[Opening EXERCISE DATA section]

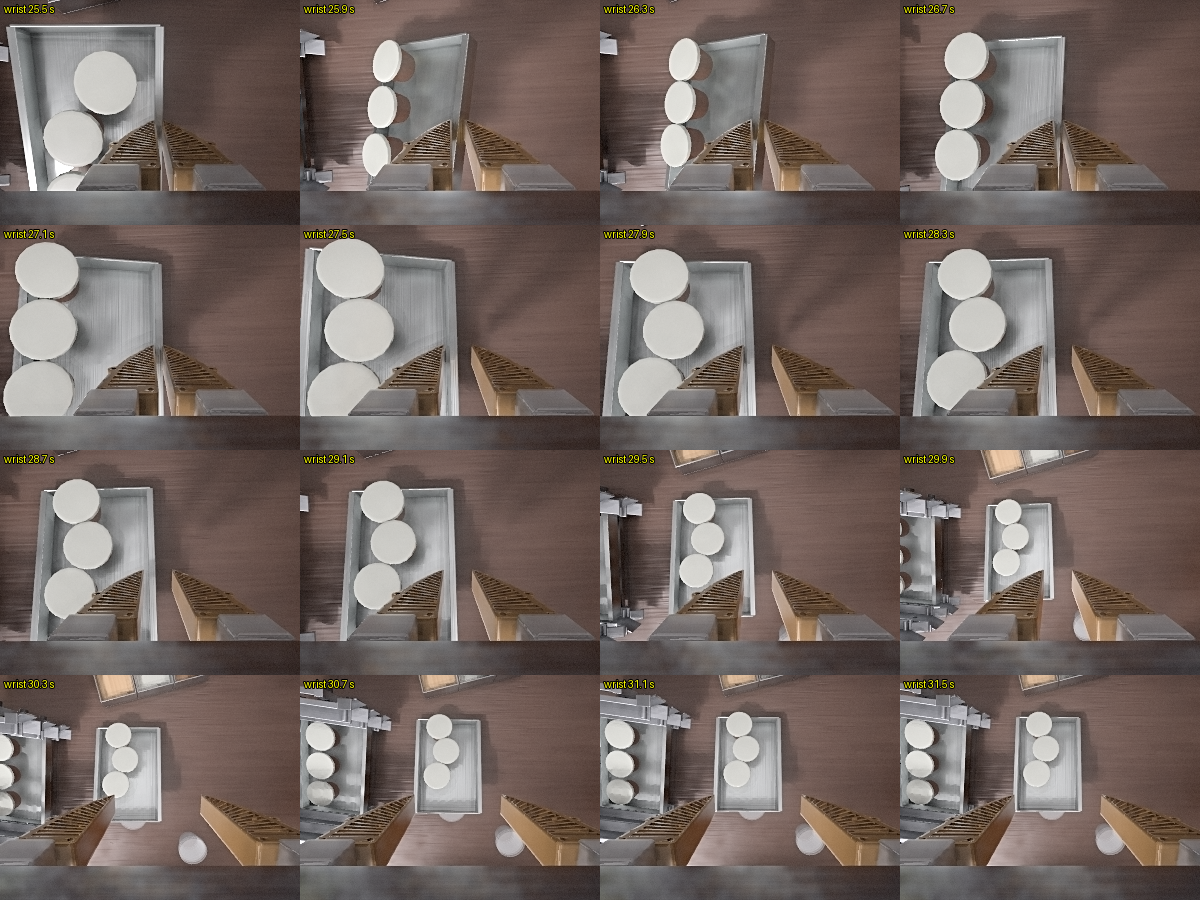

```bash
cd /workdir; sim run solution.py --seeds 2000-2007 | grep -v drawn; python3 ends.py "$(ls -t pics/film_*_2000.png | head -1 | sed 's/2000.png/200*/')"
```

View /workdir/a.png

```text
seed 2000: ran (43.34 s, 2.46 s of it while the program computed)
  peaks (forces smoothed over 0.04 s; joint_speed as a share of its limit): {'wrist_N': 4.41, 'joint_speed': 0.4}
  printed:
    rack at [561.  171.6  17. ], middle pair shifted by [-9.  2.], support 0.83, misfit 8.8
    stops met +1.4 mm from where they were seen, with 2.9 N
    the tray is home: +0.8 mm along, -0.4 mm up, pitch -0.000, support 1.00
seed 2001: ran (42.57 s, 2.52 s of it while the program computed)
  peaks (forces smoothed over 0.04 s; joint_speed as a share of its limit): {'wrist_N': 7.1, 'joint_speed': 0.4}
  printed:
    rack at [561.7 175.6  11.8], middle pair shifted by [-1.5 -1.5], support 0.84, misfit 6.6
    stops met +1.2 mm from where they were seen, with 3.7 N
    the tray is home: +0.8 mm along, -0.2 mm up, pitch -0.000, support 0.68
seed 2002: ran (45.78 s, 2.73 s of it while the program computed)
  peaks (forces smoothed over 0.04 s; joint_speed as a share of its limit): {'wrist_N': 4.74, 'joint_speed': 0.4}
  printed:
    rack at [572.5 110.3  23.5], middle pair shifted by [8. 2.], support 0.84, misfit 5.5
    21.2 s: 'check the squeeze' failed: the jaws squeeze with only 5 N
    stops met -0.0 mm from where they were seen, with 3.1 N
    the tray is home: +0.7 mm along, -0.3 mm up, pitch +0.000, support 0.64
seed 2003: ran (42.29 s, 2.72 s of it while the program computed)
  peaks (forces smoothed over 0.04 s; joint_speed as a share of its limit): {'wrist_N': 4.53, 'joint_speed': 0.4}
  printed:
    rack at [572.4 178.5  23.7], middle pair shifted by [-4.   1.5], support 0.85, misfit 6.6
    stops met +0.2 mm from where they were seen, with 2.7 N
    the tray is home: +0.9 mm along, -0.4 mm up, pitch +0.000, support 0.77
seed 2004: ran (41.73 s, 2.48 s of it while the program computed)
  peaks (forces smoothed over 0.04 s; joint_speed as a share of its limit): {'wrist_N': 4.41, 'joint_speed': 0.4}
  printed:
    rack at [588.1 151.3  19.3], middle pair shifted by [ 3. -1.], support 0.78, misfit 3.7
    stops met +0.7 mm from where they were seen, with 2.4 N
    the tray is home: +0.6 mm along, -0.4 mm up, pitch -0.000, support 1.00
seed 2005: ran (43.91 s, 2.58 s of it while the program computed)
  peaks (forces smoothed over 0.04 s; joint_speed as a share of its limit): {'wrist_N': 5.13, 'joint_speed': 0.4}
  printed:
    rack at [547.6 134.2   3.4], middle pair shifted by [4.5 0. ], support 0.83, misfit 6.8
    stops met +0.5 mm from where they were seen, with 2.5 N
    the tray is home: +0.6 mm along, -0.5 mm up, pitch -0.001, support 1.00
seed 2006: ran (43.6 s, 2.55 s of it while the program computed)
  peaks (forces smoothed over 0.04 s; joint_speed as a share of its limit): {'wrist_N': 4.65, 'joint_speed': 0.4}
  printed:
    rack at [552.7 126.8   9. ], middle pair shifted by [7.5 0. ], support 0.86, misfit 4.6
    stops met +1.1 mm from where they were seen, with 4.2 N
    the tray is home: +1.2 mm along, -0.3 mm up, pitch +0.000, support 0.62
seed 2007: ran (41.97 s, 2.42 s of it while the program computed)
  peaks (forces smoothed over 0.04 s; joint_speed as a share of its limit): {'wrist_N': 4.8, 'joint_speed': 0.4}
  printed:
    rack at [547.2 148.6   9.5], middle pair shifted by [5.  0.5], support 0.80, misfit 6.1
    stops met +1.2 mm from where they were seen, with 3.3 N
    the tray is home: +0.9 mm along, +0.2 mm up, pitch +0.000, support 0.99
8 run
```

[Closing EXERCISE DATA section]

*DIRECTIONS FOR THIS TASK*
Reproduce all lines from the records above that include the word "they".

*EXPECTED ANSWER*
    stops met +1.4 mm from where they were seen, with 2.9 N
    stops met +1.2 mm from where they were seen, with 3.7 N
    stops met -0.0 mm from where they were seen, with 3.1 N
    stops met +0.2 mm from where they were seen, with 2.7 N
    stops met +0.7 mm from where they were seen, with 2.4 N
    stops met +0.5 mm from where they were seen, with 2.5 N
    stops met +1.1 mm from where they were seen, with 4.2 N
    stops met +1.2 mm from where they were seen, with 3.3 N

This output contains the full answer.